Well, I’d expected him to feel something upon seeing me again. A little embarrassment, maybe (if he actually had any feelings, which, after what he’d done to me, I’d always doubted).
But this? He looked like he’d seen a ghost.
“Er,” I heard him say, his gaze still riveted to my face. “Listen, girls. I don’t have time to chat right now. I have to—”
Go? Do you have to go now, Will? Oh, why is that? Because the woman whose work you maligned to the New York Times is standing in front of you holding a sign with your name on it and you’re too much of a coward to go up to her and say you’re sorry? Is that why? How purr-fectly claw-ful for you.
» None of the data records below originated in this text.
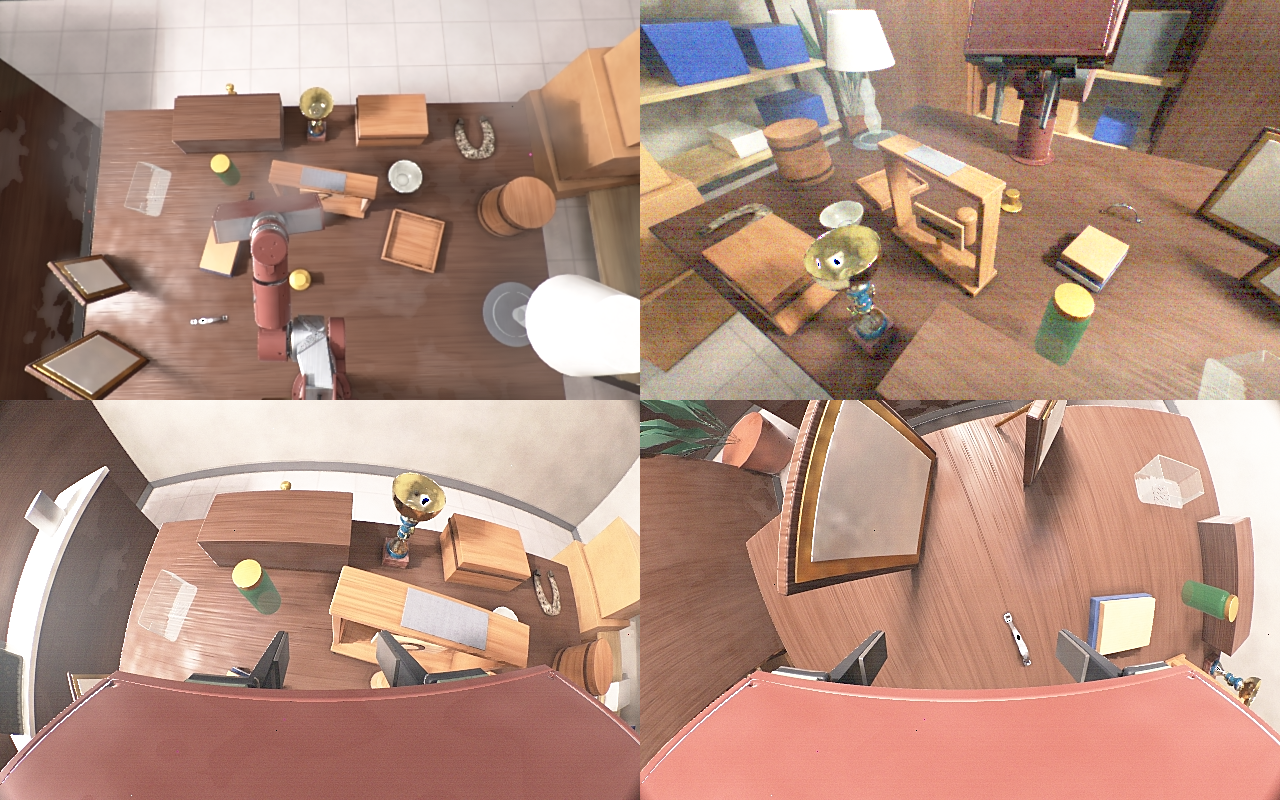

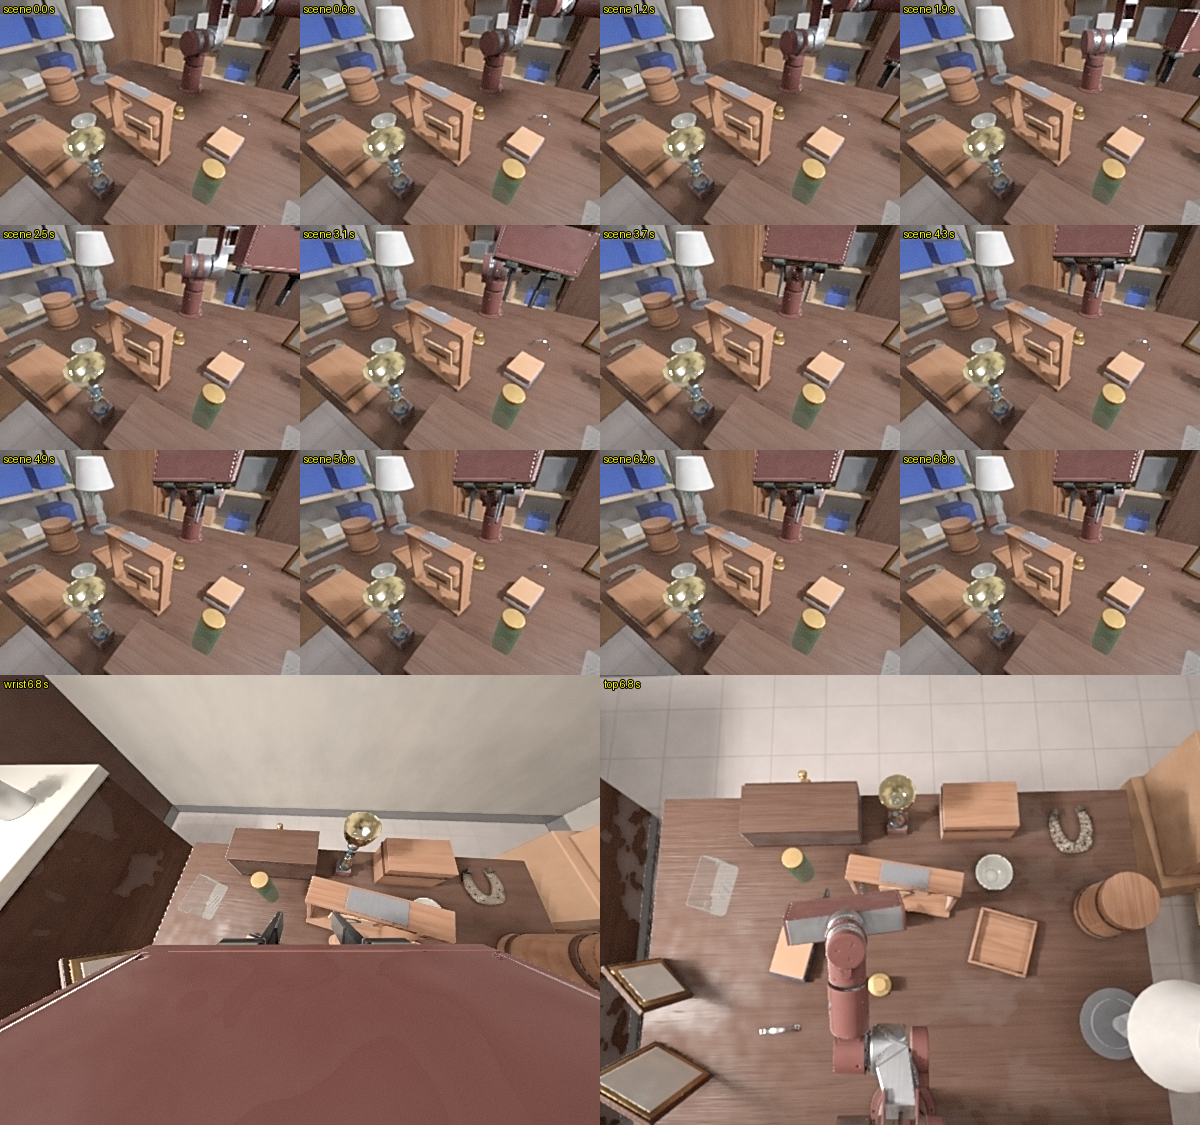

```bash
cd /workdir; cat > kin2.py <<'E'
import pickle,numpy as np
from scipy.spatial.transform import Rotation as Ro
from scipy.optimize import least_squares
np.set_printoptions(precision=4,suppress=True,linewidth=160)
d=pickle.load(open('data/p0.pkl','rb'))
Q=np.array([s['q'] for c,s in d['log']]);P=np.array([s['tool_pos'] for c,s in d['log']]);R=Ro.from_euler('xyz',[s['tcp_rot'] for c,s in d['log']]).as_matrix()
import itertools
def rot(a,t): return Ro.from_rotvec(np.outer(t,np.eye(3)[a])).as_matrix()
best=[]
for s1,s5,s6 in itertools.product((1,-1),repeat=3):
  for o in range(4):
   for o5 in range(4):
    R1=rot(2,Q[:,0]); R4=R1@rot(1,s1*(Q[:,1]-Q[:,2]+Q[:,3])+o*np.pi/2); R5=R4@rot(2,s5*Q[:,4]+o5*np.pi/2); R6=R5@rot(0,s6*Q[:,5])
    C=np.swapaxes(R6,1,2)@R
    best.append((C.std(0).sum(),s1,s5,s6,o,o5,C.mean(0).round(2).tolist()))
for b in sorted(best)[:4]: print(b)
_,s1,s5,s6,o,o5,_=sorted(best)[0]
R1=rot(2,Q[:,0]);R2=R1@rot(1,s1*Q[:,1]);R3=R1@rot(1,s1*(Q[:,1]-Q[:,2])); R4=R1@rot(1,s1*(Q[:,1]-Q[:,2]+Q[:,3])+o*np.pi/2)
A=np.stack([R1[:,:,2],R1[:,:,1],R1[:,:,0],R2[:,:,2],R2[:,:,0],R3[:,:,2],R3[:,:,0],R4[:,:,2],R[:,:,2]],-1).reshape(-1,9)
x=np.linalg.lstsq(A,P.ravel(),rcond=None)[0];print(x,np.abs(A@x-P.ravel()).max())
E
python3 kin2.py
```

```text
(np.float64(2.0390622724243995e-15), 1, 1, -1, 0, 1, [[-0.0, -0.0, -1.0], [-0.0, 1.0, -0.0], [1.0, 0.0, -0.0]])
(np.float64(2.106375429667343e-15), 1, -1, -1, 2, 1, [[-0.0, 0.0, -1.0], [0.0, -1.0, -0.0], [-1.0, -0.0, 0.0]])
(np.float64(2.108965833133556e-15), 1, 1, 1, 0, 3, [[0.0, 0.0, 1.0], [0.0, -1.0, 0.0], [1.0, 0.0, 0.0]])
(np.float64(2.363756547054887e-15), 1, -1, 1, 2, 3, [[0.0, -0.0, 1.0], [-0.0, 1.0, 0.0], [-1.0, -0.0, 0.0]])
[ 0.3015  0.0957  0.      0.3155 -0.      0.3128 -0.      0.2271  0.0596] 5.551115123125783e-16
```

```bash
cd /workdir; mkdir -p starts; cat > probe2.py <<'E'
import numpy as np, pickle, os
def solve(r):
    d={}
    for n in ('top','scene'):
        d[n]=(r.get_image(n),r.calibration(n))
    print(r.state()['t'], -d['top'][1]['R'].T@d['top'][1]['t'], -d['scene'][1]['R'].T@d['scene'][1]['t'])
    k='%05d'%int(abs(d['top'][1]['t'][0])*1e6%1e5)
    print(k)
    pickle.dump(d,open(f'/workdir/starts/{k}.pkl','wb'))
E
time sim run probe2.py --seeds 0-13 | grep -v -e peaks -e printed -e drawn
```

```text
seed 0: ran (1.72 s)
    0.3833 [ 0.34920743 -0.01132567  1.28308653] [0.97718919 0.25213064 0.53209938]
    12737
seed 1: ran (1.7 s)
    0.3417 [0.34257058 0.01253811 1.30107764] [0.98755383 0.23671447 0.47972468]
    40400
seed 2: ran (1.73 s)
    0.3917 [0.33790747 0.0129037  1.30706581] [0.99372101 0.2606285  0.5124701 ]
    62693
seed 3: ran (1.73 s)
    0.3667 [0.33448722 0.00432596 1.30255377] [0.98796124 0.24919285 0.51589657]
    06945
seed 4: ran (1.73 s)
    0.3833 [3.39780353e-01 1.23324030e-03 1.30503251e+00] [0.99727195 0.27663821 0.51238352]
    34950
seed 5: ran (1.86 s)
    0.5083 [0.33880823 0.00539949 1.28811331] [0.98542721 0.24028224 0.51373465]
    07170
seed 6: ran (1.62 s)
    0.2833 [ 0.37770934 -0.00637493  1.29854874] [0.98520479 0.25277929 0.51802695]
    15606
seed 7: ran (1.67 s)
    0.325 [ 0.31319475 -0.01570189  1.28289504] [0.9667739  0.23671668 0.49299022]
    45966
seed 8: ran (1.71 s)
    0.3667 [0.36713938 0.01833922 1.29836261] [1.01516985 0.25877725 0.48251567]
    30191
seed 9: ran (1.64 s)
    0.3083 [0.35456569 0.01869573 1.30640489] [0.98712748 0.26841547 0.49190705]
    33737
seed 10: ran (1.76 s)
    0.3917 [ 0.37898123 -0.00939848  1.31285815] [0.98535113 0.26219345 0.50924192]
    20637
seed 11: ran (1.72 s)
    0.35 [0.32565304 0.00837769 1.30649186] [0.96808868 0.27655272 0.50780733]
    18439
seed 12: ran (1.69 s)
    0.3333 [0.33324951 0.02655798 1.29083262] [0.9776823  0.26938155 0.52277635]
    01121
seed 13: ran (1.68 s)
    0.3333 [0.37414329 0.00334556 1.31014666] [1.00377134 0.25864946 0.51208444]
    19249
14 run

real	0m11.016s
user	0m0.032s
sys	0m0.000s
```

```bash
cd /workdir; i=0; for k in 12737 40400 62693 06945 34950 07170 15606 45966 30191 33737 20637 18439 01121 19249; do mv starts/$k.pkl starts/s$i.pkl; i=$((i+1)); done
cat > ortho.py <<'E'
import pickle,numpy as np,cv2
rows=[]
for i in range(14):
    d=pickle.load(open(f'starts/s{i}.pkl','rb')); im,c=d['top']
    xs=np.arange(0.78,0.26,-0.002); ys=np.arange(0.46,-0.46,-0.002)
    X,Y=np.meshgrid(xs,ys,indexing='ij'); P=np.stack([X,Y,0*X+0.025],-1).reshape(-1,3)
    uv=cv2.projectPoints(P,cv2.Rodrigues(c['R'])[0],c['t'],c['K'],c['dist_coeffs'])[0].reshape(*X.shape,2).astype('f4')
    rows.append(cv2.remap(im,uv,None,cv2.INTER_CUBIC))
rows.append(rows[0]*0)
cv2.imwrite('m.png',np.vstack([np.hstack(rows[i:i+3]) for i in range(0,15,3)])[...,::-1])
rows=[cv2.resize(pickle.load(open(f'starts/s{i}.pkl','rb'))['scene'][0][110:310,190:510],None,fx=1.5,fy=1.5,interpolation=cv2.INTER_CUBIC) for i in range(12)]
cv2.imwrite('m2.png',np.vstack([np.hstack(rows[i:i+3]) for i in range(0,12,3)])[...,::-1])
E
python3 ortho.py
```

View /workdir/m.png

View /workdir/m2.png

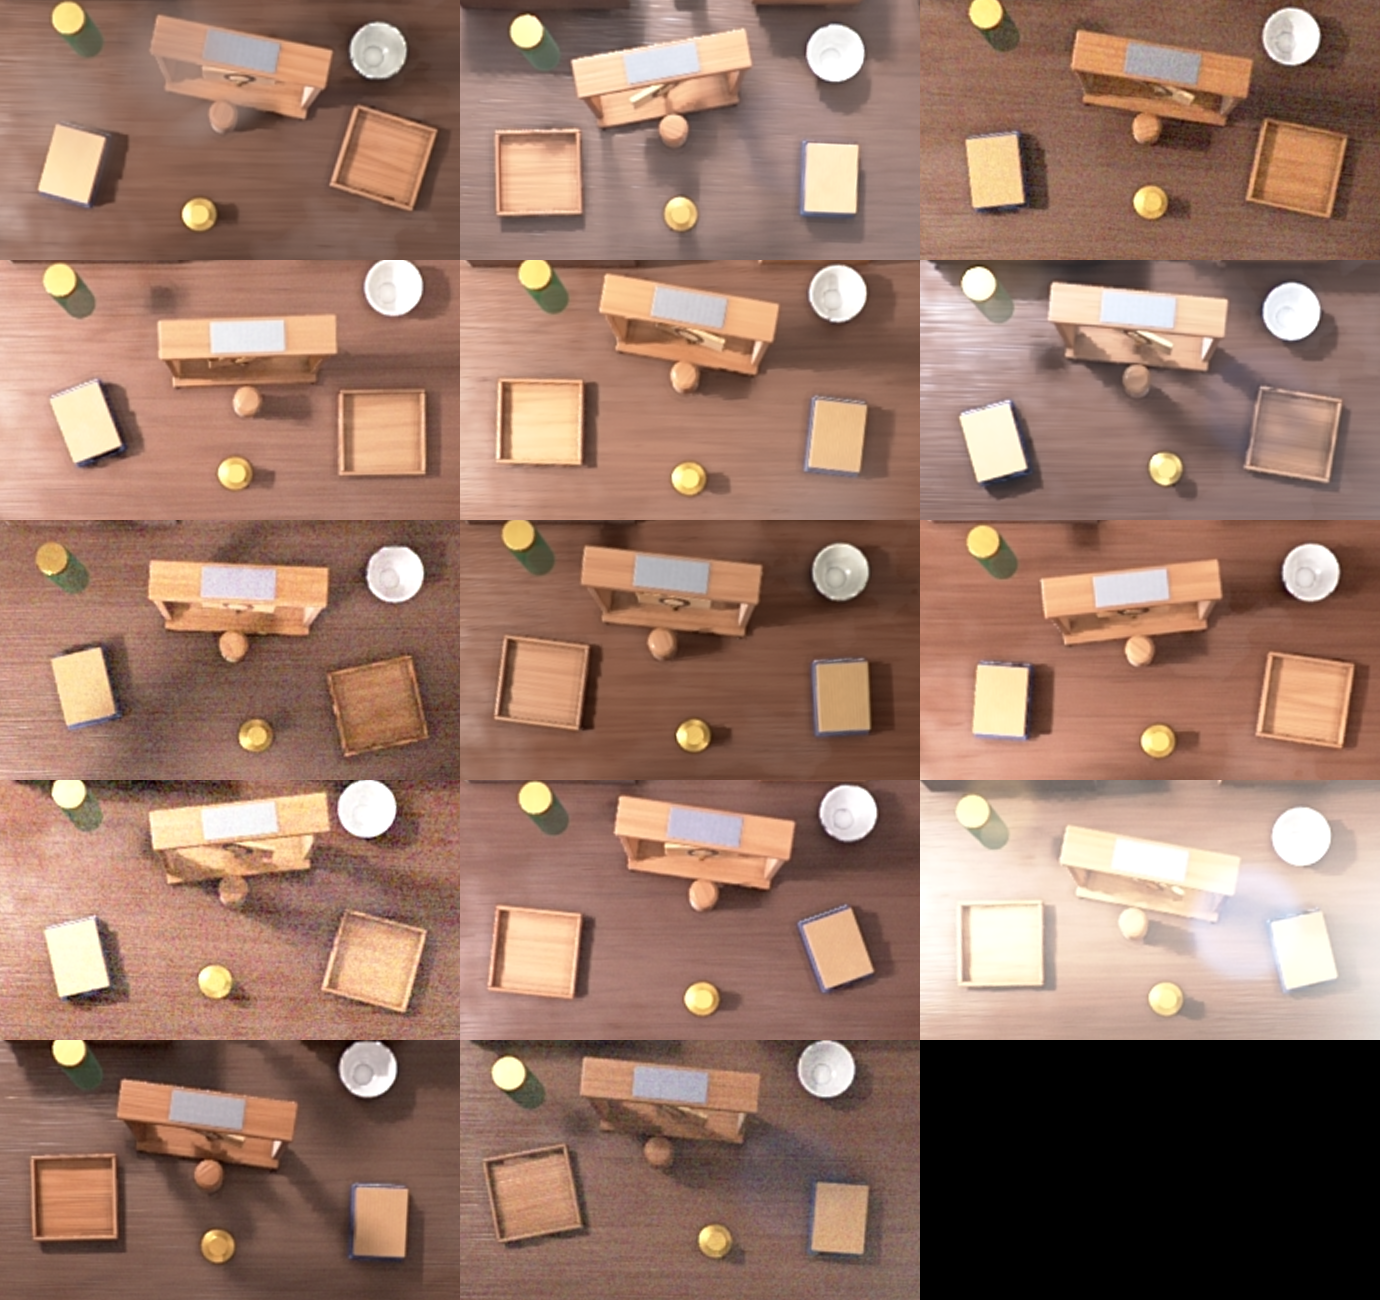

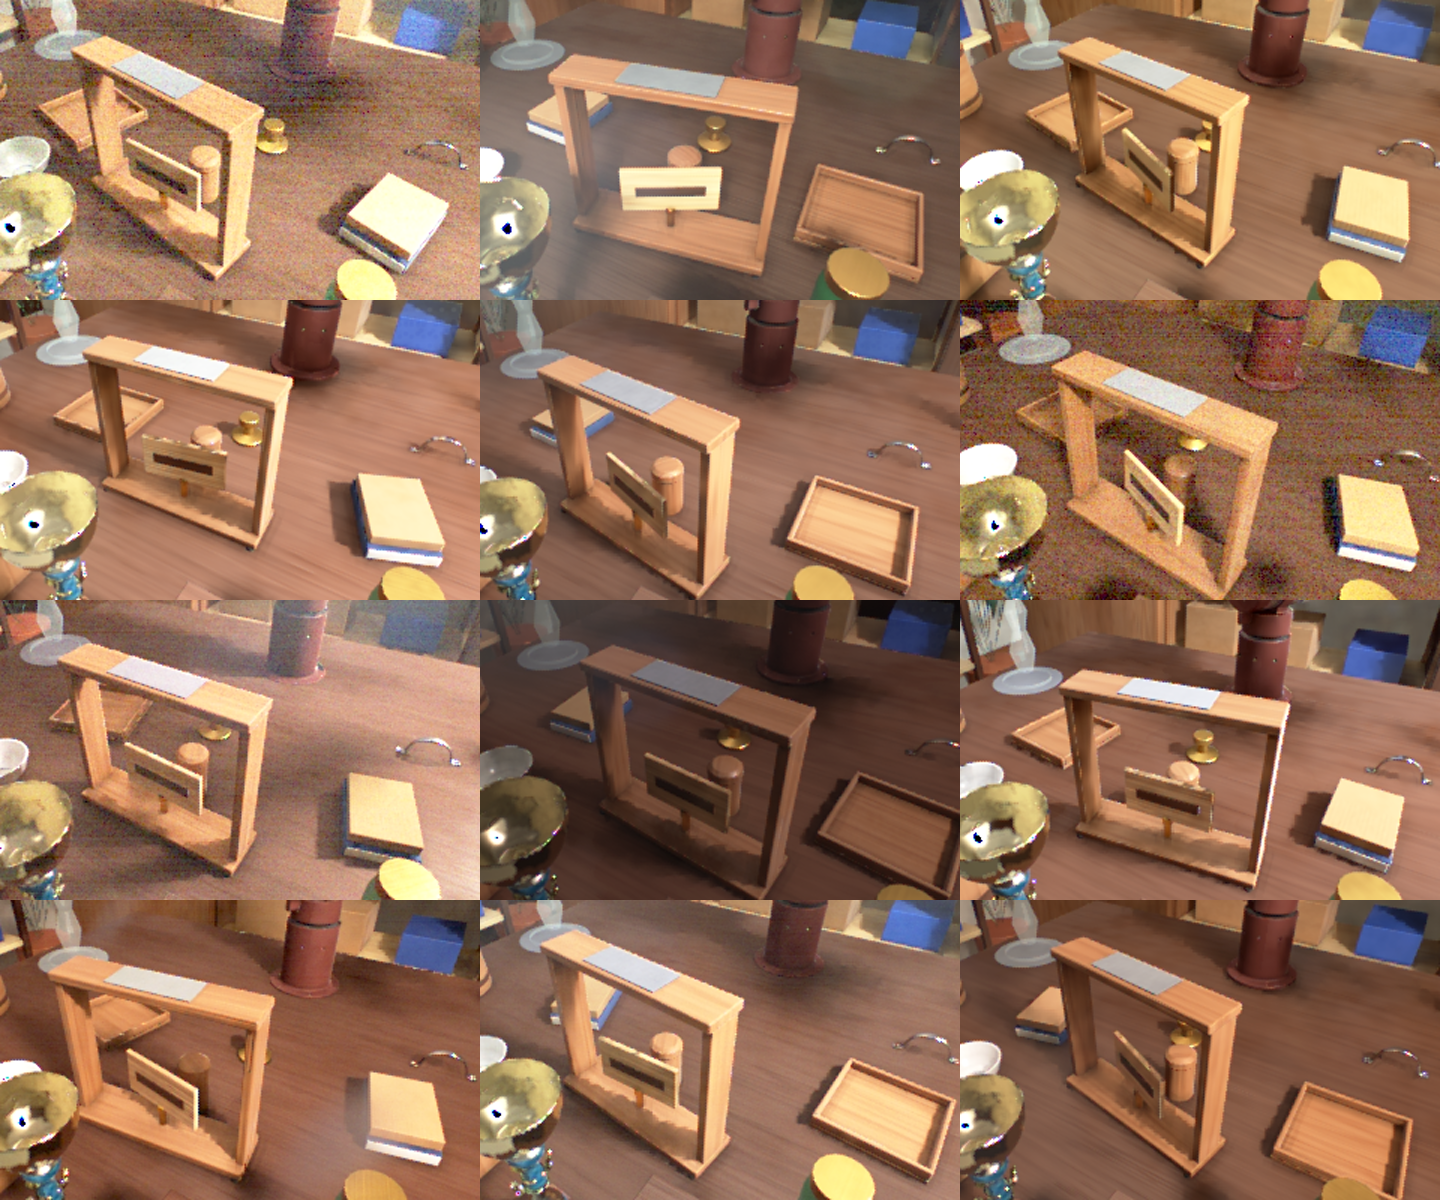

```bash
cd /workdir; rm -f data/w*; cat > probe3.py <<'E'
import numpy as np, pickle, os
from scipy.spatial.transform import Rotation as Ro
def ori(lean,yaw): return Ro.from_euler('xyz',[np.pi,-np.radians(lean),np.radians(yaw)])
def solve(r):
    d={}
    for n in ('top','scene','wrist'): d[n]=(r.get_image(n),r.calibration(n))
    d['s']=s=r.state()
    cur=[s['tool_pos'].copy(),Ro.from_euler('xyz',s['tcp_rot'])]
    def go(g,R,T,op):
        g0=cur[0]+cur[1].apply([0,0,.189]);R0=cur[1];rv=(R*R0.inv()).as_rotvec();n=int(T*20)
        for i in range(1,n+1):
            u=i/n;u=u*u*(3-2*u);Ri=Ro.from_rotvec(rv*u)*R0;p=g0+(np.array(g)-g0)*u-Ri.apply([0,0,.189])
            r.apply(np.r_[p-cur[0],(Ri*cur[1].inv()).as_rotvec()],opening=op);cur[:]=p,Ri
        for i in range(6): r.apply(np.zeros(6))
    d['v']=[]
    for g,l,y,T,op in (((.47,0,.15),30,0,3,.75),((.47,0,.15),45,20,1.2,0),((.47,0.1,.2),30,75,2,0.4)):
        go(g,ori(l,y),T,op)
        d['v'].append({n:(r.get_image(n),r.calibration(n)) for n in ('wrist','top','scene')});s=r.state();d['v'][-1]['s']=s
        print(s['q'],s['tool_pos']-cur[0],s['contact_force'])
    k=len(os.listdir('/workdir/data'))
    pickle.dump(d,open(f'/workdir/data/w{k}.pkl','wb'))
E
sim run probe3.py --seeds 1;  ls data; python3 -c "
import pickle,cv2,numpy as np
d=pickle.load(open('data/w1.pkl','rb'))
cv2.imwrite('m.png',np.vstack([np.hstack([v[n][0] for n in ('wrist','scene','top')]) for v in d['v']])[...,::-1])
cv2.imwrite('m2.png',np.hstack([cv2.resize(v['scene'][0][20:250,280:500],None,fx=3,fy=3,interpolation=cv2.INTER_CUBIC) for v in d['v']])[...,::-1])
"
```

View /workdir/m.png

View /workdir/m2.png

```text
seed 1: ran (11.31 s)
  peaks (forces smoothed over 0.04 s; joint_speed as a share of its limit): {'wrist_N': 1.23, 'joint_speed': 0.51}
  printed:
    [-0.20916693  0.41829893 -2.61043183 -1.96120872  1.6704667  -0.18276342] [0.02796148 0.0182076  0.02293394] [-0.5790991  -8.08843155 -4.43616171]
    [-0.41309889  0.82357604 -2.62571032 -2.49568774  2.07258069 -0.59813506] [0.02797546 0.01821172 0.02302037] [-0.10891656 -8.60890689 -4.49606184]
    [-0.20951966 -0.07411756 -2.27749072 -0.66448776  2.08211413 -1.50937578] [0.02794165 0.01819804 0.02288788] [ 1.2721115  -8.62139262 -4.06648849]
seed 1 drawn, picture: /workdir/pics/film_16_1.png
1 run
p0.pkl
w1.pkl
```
But to my surprise, he didn’t head for the exit. Instead, he took a step toward me—
“Will? Oh, Will, there you are!”
I raised my eyebrows as a lithe blonde tore through the crowd, then launched herself at Will. Dressed in a barely there white bikini over which she’d thrown a pair of cutoffs and a gauzy red beach cover-up, she hit Will like a rocket.
“Will!” she gushed as she wrapped her sun-bronzed arms around his neck and her endlessly long legs around his waist. “I’m so sorry I’m late!” Surprisingly, she had a British accent, too. “I’ve got the car parked right outside. Are you ready? You didn’t check any bags, did you?”
“Uh, no. No, Chloe, I didn’t.” He attempted to peel the girl off him, looking, oddly enough, kind of irritated to see her. Which was weird, since most men I know don’t mind when beautiful blond girls wearing very little show up at airports to throw their arms around them.
“Great!” Chloe, her sandaled feet back on the ground, reached for the gigantic backpack he’d let fall to the terminal floor. It so figured that Will Price would let a tiny slip of a girl like that carry his bag. What was she, anyway, his assistant? Girlfriend? I guess Cassidy was wrong, and while hetero, Will wasn’t single after all.
Although I noted with cynical interest that they did not kiss hello, even though he’d been away long enough to grow a partial beard. He’d probably been warned by his media consultants not to kiss any of his romantic partners in front of fans. It would spoil their dreams that he was available.
“Come on,” Chloe said, tugging on his arm. “I’m double-parked. We’ve got to go.”
“Oh.” He threw me one last look. “Er, thanks.” To the girls, who were already raking Chloe curiously with their gazes, wondering who she was and why she was taking their darling Will away from them, he said, “Sorry, that’s got to be it for now. My ride’s here. I’ll see you at the festival, though, right?”
The girls cried, “Awwwww,” in disappointment, but quickly recovered and began waving enthusiastically at their literary idol. “Bye, Will!” “See you tomorrow!” “I’m going to buy tons of copies of The Moment for you to sign for all my friends!”
Then a very uncomfortable-looking Will was swept from the terminal by the sweet, lovely Chloe.
What was that about? Why was he feeling uncomfortable? He hadn’t felt uncomfortable bad-mouthing my writing. Why should he feel uncomfortable now, seeing me in an airport holding a whiteboard with his name on it?
“Was that him?”
I turned and saw a familiar figure at my side.
“Oh, hi, Garrett.” In addition to his fishing pole and ukulele, Garrett was carrying a giant duffel bag. Unlike me, he didn’t seem to suffer from lost-checked-bag syndrome. “Was that who?”
“Will Price. I didn’t think he’d be riding on the author bus with us.”
I turned to stare at him. “What do you mean us?”
He pointed to the name beneath Will’s on the whiteboard I was holding—the name I hadn’t noticed because I’d been too wrapped up in my loathing of Will Price. “That’s me.”